Por lo que a temperaturas muy bajas es ésta, menos intenso y aromático resultará.

Gusto

El frescor modera las sensaciones ácidas, los excesos de azúcar y la fuerza alcohólica.

Por el contrario, el calor exalta todas estas sensaciones y modera el amargor de los taninos.

Por esta razón los vinos tánicos (con mucha presencia de taninos) necesitarán más temperatura y, por el contrario, los que son más ácidos deberán servirse más bien frescos.

Salado, amargo y astringente se ven reforzados con la disminución de la temperatura. Por eso un vino tinto con crianza no debe de servirse nunca excesivamente frío.

El carácter ardiente en los vinos es consecuencia del la acidez y el alcohol del vino, carácter que potencia el aumento de temperatura del vino, por lo que los vinos blancos con elevada acidez deben de servirse frescos.
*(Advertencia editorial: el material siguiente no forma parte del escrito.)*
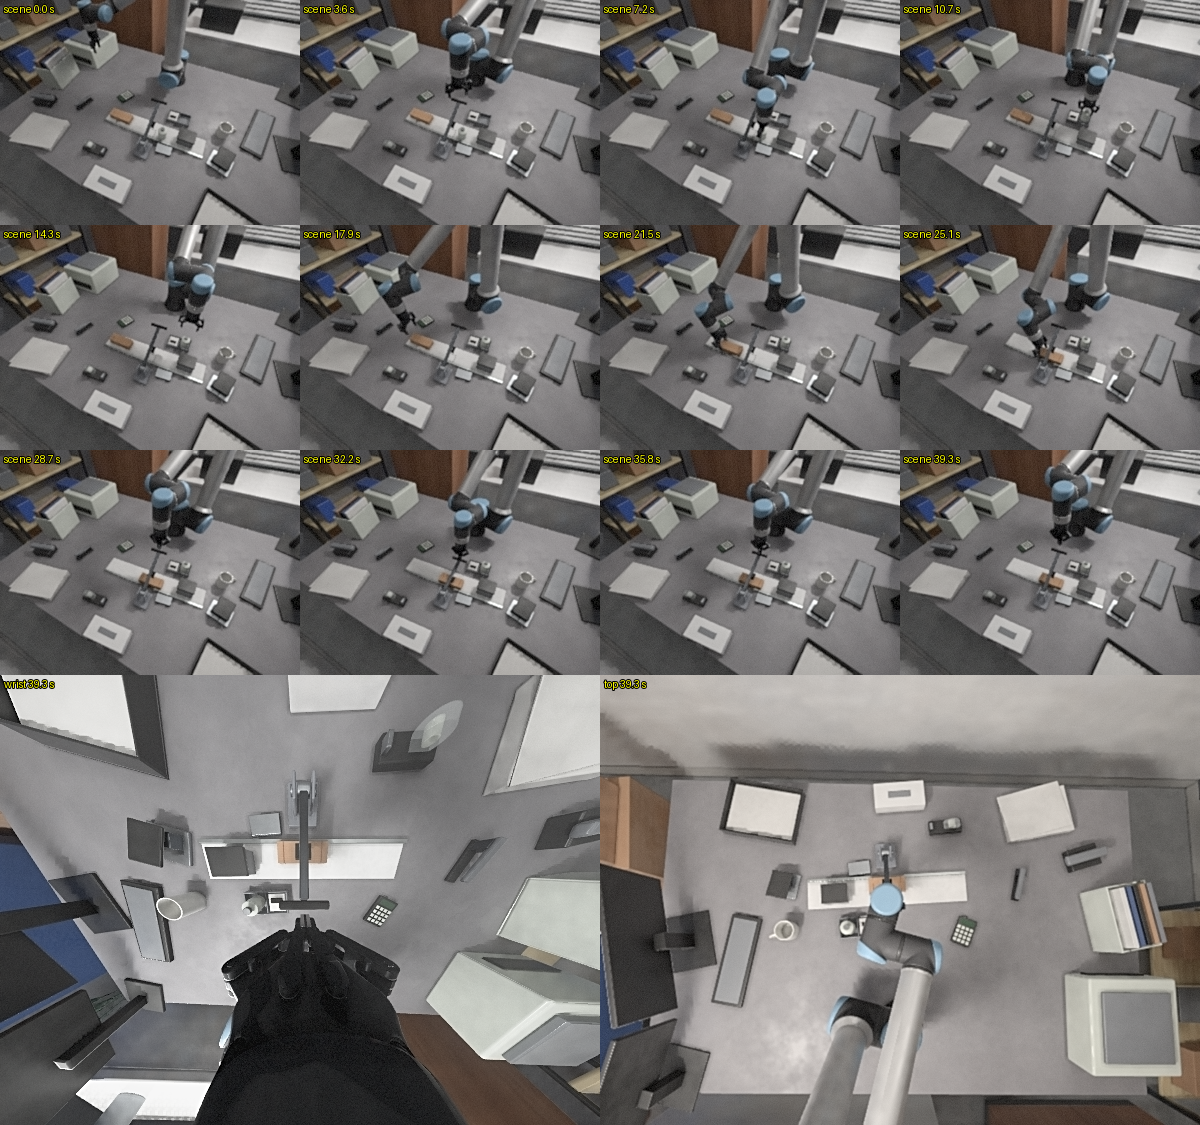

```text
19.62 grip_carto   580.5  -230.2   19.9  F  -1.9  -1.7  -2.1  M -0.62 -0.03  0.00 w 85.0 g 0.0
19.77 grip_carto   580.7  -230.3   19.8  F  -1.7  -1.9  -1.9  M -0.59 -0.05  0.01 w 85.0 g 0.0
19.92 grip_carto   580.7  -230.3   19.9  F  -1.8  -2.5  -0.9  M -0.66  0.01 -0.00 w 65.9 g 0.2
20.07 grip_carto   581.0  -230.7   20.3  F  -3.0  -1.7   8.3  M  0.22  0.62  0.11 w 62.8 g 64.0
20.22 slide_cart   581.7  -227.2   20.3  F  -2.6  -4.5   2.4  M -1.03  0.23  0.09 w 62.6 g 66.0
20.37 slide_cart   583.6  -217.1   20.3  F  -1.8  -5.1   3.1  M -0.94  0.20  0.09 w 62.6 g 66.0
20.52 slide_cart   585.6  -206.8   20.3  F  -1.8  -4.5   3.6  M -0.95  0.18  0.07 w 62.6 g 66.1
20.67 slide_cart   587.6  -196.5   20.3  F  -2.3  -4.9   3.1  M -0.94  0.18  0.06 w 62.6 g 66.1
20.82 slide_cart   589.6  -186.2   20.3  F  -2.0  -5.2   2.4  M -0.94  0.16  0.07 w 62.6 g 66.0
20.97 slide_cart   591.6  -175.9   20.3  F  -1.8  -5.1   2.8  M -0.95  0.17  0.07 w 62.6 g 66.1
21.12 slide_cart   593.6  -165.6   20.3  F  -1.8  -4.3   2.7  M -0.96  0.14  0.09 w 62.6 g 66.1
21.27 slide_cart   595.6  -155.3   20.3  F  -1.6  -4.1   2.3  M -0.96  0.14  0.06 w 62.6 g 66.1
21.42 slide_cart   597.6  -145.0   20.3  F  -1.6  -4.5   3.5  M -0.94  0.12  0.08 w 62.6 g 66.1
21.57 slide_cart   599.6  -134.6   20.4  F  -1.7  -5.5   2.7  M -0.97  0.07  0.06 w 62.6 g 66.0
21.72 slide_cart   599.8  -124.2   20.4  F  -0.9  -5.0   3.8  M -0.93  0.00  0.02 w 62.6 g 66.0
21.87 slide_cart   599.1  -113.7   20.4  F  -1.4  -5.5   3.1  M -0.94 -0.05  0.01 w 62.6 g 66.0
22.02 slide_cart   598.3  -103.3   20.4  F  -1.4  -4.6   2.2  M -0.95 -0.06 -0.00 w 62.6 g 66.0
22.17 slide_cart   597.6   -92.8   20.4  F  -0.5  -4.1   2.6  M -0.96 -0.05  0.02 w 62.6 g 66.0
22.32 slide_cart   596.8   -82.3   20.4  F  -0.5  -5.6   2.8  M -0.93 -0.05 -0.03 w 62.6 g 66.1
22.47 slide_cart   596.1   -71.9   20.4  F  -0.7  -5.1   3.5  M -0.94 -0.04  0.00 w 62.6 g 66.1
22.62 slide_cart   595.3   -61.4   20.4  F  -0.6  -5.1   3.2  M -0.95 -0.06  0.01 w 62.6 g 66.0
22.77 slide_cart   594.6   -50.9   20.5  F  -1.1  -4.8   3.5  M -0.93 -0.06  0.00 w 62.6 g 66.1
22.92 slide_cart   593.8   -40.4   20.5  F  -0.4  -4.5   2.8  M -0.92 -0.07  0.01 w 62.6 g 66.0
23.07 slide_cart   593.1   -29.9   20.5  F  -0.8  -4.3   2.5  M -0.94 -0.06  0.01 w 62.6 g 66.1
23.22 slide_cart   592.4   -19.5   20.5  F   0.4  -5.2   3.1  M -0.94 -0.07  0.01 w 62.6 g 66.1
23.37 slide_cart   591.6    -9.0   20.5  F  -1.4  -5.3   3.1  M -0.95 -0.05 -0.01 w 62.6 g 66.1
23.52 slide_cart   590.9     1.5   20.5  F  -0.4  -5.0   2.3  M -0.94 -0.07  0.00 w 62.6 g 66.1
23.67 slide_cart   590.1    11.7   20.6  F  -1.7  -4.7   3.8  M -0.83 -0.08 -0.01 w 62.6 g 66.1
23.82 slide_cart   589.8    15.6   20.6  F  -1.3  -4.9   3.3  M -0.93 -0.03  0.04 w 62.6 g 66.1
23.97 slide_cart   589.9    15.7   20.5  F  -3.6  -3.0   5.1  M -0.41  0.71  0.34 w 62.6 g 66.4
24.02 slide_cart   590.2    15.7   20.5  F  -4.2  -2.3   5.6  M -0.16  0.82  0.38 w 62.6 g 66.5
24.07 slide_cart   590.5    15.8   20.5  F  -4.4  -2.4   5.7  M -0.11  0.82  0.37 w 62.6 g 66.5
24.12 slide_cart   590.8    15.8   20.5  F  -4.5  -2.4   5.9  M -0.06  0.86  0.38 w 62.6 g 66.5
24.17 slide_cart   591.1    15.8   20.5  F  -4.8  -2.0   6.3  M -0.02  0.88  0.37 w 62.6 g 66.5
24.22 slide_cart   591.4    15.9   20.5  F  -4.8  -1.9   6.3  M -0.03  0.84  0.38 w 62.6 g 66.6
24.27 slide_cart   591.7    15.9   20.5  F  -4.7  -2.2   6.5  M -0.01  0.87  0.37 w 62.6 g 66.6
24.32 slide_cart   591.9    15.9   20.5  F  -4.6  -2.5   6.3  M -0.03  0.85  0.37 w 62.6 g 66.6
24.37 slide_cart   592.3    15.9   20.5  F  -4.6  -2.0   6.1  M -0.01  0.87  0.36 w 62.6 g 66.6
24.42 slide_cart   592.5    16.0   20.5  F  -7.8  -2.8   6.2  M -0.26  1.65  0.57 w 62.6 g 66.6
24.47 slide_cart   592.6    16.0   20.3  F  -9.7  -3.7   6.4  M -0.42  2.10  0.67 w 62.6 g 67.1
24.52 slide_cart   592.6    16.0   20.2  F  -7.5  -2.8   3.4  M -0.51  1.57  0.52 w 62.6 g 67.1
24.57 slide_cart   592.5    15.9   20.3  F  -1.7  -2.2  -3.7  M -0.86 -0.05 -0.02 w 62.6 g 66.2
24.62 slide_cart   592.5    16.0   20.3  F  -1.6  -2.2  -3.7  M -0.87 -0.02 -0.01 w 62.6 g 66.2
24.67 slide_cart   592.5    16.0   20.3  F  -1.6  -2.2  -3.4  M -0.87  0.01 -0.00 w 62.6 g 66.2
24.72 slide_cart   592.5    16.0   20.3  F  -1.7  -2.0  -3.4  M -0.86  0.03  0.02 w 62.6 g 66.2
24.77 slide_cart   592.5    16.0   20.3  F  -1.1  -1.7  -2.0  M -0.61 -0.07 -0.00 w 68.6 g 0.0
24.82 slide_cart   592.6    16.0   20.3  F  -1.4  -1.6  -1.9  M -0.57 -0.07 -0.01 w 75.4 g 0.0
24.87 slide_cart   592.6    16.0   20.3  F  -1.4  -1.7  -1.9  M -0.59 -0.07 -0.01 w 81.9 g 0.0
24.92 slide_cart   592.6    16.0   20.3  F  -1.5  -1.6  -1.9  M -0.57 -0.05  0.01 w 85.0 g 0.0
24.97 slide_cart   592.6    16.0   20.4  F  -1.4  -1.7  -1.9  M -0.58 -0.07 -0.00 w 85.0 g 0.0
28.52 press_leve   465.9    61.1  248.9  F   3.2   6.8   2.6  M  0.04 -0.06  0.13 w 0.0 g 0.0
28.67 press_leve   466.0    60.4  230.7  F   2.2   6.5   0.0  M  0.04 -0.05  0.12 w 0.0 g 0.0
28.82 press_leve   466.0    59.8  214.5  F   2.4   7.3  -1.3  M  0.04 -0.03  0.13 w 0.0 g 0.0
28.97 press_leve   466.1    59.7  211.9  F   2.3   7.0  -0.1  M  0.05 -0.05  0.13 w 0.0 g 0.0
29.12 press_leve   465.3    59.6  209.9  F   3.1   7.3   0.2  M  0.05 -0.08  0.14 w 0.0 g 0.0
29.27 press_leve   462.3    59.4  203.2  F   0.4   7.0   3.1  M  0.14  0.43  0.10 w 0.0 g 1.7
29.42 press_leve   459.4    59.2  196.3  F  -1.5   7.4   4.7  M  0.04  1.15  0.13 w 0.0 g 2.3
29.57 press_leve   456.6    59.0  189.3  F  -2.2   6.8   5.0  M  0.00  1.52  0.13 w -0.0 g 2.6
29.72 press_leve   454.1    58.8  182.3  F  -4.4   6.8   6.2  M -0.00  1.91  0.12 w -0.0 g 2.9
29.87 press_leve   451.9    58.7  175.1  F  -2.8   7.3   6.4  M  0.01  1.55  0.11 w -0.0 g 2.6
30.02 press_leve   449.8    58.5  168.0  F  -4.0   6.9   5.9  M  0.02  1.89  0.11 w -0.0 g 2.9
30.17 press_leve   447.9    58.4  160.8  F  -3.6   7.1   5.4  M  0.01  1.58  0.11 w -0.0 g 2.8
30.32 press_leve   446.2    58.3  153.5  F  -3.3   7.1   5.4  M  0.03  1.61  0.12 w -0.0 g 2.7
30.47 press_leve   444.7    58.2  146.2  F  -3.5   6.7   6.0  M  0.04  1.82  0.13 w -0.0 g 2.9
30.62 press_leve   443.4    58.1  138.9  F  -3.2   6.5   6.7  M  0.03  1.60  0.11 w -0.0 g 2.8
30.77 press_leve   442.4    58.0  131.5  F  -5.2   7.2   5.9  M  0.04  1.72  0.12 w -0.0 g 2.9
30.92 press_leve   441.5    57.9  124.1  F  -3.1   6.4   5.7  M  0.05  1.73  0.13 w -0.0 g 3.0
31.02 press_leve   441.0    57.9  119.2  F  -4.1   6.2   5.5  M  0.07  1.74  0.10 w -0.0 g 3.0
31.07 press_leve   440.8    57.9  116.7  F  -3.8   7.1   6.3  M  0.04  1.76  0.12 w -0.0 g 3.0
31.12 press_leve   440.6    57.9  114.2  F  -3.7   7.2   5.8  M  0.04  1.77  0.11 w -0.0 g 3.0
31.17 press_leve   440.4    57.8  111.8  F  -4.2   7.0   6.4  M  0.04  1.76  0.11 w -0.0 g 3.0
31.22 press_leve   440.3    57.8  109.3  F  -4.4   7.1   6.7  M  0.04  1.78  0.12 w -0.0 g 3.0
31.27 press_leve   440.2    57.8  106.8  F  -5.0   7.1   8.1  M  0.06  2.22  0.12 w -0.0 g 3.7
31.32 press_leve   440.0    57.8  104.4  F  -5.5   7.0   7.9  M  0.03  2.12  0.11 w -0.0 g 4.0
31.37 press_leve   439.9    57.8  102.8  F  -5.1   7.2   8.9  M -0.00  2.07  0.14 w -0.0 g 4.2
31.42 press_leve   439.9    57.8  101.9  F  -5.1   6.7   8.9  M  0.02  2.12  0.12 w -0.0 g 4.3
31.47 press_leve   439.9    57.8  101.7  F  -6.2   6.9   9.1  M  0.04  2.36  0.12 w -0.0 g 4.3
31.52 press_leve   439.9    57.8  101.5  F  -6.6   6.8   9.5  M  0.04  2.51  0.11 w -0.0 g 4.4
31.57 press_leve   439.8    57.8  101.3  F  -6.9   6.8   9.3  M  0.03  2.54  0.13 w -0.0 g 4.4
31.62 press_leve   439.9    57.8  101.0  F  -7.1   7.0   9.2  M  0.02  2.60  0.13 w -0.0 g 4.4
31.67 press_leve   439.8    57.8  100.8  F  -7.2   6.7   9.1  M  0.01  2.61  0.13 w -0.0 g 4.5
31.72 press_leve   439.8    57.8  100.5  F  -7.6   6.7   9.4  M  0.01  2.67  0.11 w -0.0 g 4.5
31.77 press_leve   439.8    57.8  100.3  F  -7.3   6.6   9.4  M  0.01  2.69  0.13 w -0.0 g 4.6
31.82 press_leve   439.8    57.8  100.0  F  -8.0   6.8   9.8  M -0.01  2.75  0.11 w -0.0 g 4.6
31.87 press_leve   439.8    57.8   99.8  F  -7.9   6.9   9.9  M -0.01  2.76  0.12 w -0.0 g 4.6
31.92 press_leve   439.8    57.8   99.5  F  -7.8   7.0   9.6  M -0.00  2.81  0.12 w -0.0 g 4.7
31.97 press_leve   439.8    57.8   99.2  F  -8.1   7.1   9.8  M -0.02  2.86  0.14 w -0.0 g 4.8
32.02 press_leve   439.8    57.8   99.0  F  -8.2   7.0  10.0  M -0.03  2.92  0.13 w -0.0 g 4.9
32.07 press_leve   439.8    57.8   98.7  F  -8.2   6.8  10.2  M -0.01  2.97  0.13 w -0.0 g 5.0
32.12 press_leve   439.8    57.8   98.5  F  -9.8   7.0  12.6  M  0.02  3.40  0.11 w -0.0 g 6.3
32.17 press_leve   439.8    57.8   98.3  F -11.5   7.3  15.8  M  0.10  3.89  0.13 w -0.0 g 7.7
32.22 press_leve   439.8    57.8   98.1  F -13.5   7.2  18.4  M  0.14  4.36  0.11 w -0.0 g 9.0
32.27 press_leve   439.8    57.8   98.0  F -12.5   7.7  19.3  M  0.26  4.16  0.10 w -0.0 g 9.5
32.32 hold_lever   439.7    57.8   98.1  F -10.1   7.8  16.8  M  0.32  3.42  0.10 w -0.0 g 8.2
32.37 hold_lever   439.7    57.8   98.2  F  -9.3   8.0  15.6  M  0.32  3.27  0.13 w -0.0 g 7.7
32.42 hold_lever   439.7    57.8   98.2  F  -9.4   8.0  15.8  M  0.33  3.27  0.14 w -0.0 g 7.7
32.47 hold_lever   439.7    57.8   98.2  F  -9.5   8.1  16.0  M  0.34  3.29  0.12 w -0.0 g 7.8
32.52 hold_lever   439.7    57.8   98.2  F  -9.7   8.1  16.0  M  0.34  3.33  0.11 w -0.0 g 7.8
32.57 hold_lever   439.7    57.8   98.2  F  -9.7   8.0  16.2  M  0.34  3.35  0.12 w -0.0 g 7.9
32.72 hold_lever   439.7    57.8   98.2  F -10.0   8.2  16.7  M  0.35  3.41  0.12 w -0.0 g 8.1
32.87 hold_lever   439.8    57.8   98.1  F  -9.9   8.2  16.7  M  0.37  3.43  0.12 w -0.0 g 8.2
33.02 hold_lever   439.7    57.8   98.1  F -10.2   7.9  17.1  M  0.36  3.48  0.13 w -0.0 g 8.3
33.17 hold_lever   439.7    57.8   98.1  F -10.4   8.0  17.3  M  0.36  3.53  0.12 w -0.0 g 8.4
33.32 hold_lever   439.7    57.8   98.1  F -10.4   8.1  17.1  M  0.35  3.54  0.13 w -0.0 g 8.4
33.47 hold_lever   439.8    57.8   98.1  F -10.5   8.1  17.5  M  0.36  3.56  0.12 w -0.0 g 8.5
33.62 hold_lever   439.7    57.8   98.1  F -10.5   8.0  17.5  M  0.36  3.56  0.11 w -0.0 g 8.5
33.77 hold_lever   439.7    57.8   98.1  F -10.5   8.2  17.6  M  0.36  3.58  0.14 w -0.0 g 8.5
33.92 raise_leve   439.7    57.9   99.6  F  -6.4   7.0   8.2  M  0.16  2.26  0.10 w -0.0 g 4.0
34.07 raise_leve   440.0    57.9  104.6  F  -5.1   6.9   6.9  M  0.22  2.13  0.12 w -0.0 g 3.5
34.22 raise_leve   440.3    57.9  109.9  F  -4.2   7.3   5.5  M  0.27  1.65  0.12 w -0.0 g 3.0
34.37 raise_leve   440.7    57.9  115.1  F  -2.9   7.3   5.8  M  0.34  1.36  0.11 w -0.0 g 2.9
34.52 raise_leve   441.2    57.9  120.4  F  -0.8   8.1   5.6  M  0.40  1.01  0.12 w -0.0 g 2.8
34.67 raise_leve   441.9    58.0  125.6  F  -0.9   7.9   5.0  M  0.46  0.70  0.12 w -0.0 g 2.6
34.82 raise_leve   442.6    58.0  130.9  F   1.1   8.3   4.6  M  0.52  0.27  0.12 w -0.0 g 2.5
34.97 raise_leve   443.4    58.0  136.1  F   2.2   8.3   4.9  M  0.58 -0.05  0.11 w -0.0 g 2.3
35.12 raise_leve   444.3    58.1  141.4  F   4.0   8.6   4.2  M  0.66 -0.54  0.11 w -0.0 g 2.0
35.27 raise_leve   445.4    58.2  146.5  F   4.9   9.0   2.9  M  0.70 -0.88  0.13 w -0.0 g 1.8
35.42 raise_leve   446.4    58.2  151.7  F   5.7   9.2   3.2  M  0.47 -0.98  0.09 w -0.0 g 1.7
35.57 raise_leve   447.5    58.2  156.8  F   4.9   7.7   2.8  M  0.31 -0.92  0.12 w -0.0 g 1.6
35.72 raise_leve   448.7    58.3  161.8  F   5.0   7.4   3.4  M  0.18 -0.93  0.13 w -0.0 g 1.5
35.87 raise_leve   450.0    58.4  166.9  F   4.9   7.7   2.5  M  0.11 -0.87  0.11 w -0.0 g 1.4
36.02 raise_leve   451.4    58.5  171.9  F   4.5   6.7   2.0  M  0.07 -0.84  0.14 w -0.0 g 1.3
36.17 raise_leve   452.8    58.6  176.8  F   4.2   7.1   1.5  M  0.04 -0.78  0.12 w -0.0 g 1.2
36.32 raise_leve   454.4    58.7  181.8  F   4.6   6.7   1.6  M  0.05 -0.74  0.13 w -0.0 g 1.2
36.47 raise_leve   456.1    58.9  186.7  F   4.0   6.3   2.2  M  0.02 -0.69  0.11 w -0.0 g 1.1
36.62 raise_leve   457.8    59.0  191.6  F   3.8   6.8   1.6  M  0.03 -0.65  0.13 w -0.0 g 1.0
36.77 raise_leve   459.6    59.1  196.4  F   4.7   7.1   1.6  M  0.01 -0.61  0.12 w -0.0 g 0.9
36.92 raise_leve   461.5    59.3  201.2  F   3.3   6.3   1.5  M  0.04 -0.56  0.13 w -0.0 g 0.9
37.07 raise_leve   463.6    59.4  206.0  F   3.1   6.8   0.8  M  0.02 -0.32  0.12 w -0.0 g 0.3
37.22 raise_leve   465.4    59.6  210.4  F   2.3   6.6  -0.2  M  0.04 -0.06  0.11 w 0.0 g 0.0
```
Dulzor del vino y de alcohol se potencia con la temperatura, por eso servimos los vinos dulces fríos.

Efervescencia

El gas carbónico se libera con más rapidez si la temperatura es alta, por lo tanto, los espumosos deberán servirse fríos y mantenerse en una cubitera con agua y hielo a lo largo de la comida.

Para mantener los vinos a su temperatura ideal lo optimo es un armario climatizado que entiendo que no todo el mundo tiene. Si no disponéis de uno quizá  el método más aconsejable es el de la cubitera con hielo y agua. El agua con hielos es un buen conductor del frío.

Para enfriar los vinos tintos a temperatura de consumo 18º puedes intentarlo en una zona fresca de la casa  durante 24 horas siempre y cuando la temperatura de esa zona de la casa ronde los 18º.

Si vuestra casa esta a 25º no es buena idea tomar el vino tinto a esa temperatura, en ese caso procuraría enfriarlo hasta los 18º con la cubitera y el hielo, controlando la temperatura para que no baje demasiado.

Queda dar unas indicaciones sobre las temperaturas ideales para los distintos tipos de vinos. En líneas generales las temperaturas idóneas  son las que podéis ver en la infografía de Solarium Rioja:

temperatura del los vinos

Las temperaturas son orientativas, y una de las cosas divertidas que tiene el mundo del vino, es precisamente que busques la temperatura adecuada para el vino que estás tomando.

Por último no olvidemos que el vino en la copa gana un par de grados suplementarios, por lo que si la sala existe una elevada temperatura debemos de tener el vino fresco para que no se caliente.

Una última recomendación para hosteleros para  obtener este resultado, resulta muy práctico el empleo de cámaras multi-temperaturas, para tener cada tipo de vino a su temperatura ideal.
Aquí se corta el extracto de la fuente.